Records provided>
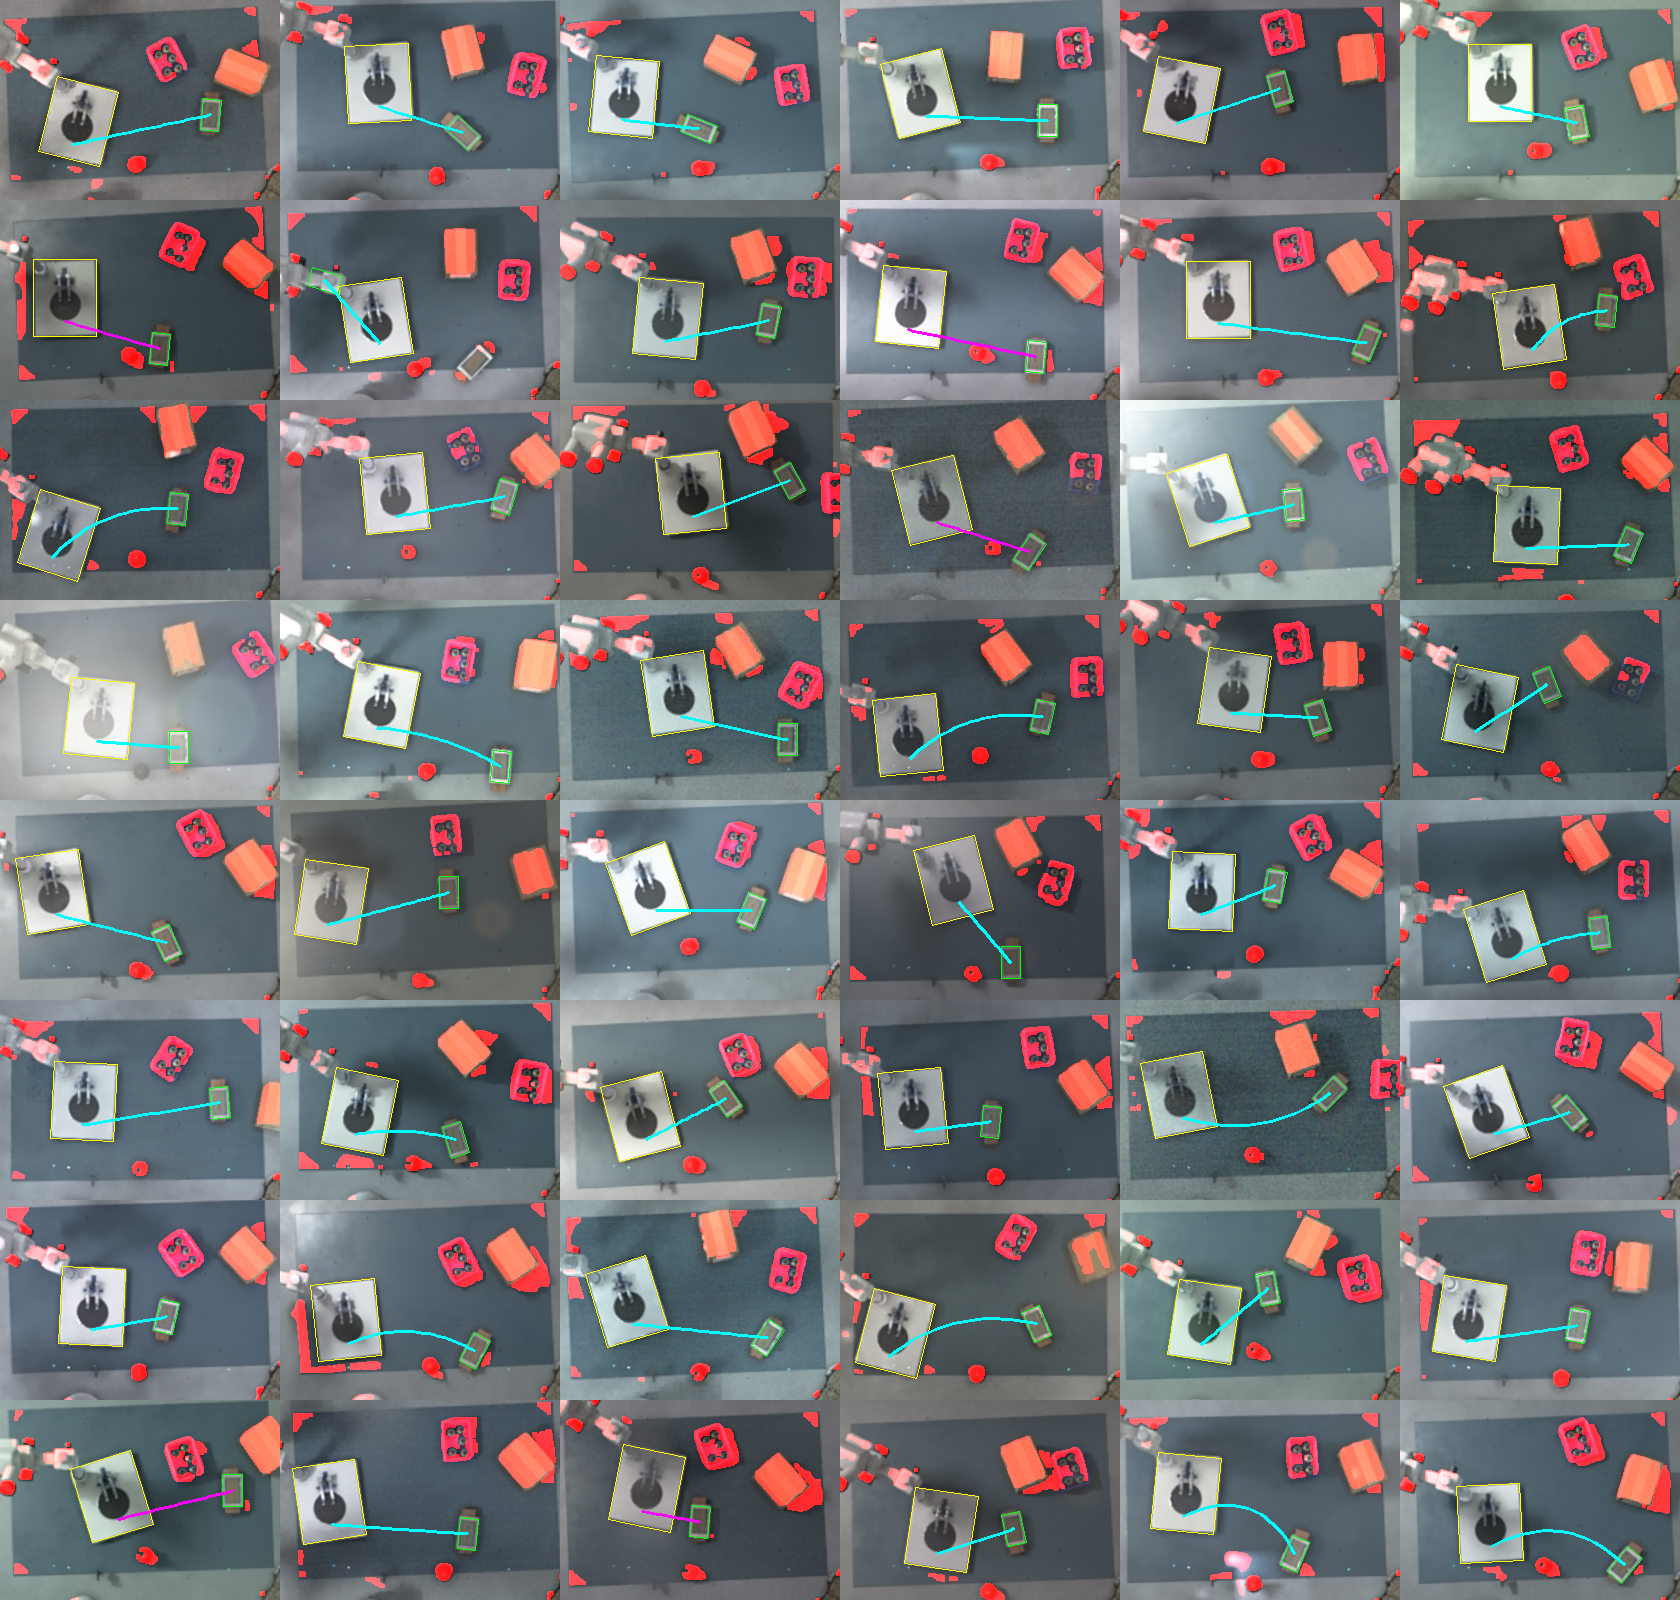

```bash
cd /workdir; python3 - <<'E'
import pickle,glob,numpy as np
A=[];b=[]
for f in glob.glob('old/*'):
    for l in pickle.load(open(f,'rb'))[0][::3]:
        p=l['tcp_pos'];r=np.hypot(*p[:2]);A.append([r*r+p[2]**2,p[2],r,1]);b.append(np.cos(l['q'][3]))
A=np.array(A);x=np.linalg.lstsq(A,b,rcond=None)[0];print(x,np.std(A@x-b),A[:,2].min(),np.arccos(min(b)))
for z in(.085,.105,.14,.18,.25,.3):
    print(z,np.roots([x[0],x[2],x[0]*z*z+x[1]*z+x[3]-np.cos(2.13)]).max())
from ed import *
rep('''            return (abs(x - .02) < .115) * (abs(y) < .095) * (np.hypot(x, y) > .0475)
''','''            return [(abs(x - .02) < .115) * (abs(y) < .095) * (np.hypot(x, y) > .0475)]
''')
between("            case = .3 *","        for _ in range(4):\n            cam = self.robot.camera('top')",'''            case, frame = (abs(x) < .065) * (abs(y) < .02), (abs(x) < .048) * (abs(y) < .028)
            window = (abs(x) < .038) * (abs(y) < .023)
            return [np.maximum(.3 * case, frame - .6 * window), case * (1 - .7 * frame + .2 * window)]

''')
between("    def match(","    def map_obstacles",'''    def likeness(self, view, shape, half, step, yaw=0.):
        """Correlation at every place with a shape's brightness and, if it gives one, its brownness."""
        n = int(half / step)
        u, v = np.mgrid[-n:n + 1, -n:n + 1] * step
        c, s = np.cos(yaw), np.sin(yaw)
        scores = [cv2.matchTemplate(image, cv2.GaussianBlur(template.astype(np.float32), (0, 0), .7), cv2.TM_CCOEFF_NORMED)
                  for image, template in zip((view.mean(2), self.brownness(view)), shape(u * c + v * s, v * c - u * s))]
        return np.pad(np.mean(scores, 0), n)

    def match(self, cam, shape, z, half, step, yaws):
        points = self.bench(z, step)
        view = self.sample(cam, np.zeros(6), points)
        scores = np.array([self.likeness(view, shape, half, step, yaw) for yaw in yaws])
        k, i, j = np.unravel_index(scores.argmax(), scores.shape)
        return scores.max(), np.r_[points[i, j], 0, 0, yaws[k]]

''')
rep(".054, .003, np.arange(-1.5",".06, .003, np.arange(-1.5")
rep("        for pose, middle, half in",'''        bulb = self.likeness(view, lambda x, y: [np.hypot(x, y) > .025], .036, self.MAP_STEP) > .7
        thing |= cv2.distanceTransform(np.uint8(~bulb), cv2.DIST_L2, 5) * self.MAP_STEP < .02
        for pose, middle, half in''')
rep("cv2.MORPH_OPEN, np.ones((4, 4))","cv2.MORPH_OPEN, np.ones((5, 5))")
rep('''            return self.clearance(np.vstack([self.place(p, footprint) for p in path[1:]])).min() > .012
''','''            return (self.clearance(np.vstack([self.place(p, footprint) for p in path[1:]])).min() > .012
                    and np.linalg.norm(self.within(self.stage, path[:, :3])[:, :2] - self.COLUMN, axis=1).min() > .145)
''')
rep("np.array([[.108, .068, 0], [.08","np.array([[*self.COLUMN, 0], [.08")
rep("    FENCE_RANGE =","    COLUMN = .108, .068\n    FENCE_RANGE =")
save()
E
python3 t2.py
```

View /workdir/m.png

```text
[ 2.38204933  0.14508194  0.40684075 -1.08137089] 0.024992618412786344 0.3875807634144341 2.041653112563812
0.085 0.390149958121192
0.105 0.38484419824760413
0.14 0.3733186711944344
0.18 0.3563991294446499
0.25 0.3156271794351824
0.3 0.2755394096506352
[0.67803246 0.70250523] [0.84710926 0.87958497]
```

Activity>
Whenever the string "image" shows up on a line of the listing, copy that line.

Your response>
        scores = [cv2.matchTemplate(image, cv2.GaussianBlur(template.astype(np.float32), (0, 0), .7), cv2.TM_CCOEFF_NORMED)
                  for image, template in zip((view.mean(2), self.brownness(view)), shape(u * c + v * s, v * c - u * s))]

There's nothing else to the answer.